Les sociétés de cryptographie au Royaume-Uni sont confrontées à de multiples défis lorsqu'elles tentent d'accéder à divers services des banques, leurs demandes étant rejetées et des formalités administratives excessives nécessaires. Cela a commencé en février après que HSBC Holdings plc et la National Westminster Bank, ou simplement NatWest (LON : NWG), ont annoncé des restrictions sur l'achat de monnaies numériques. En particulier, NatWest a imposé une limite quotidienne de 1 000 £ et une limite de 5 000 £ sur 30 jours pour les paiements pouvant être envoyés aux bourses de crypto-monnaie, tandis que HSBC a interdit à ses clients d'acheter des crypto-monnaies avec leurs cartes de crédit.
Comme l’ont expliqué les banques britanniques, les mesures qu’elles prennent résultent de la nature spéculative et risquée des actifs numériques.
Un porte-parole de NatWest a commenté :
«Nous adoptons une approche basée sur les risques dans la façon dont nous profilons les échanges cryptographiques. Cela signifie que nous pouvons limiter les paiements à des bourses spécifiques en fonction du niveau de risque que nous pensons qu'elles posent. Nous ne divulguons pas tous les contrôles que nous avons mis en place pour garantir que nous pouvons continuer à protéger nos clients contre les menaces évolutives posées par les criminels.
Une autre banque client, Paysafe Limited, qui propose des paiements en ligne, a également déclaré qu'elle cesserait de servir les clients britanniques de Binance, le premier échange cryptographique au monde. Comme l’a expliqué la société, « l’environnement réglementaire britannique en matière de cryptographie est trop difficile » et sa décision a été prise « avec beaucoup de prudence ».
Le Royaume-Uni renforce la réglementation sur la cryptographie
Les banques britanniques ont accru la pression sur les sociétés de cryptographie à la suite de l’effondrement de Signature Bank et de la Silicon Valley Bank qui a touché les États-Unis. En conséquence, certaines sociétés de cryptographie envisagent de s’installer en Europe, où les banques sont plus favorables à la cryptographie. Par exemple, Edouard Daunizeau, PDG de la société d'investissement crypto basée à Londres SavingBlocks, recherche actuellement une licence en France.

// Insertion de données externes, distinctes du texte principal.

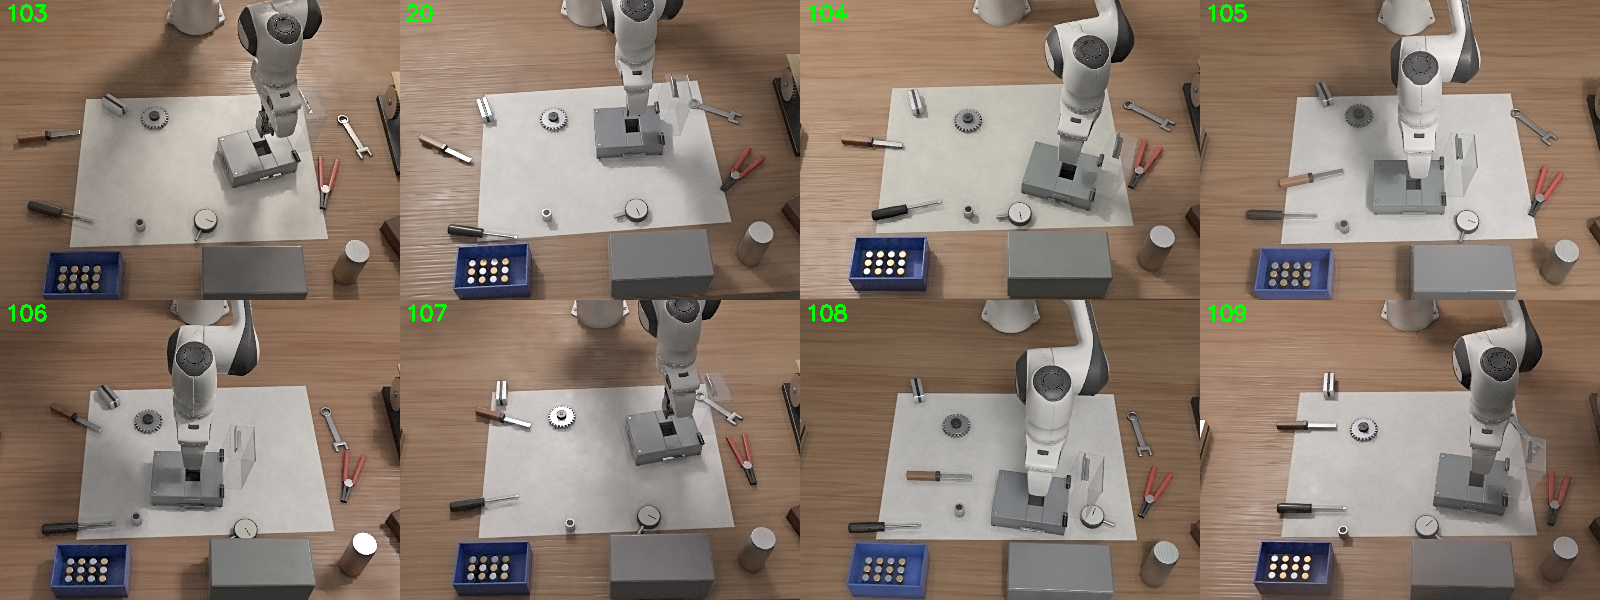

En réponse aux restrictions imposées par les banques, les sociétés de cryptographie du Royaume-Uni se sont plaintes auprès du gouvernement du Premier ministre Rishi Sunak, qui défend depuis longtemps l’industrie de la cryptographie. Notamment, avant de devenir Premier ministre en octobre 2022, Rishi Sunak était très positif quant à l'état des actifs numériques alors qu'il travaillait comme chancelier dans le gouvernement de Boris Johnson. En avril 2022, il a même parlé de faire du Royaume-Uni une plaque tournante de la technologie des actifs cryptographiques. Cependant, beaucoup de choses se sont passées depuis, notamment la chute de FTX, l'effondrement des deux plus grandes banques des États-Unis et une augmentation de la pression réglementaire sur Binance.
Alors que l'Europe se prépare au vote final sur sa réglementation sur les marchés d'actifs cryptographiques (MiCA), le Royaume-Uni renforce sa réglementation en matière de cryptographie. Auparavant, le gouvernement britannique s'efforçait d'intégrer les pièces stables dans son cadre réglementaire, ainsi que de lancer un jeton non fongible (NFT). Cependant, le mois dernier, le département du Trésor britannique a révélé qu’il ne poursuivrait plus ses plans initiaux, invoquant l’incertitude qui règne dans le secteur de la cryptographie.
En outre, en février, la Financial Conduct Authority (FCA) du Royaume-Uni a proposé au Parlement un « régime de promotions financières ». Le document inclut l'obligation d'obtenir l'autorisation de la FCA pour faire de la publicité pour des services ou de bénéficier d'une exemption en vertu de l'ordonnance de promotion financière. Ne pas répondre aux exigences liées aux services de publicité pourrait entraîner jusqu'à deux ans de prison.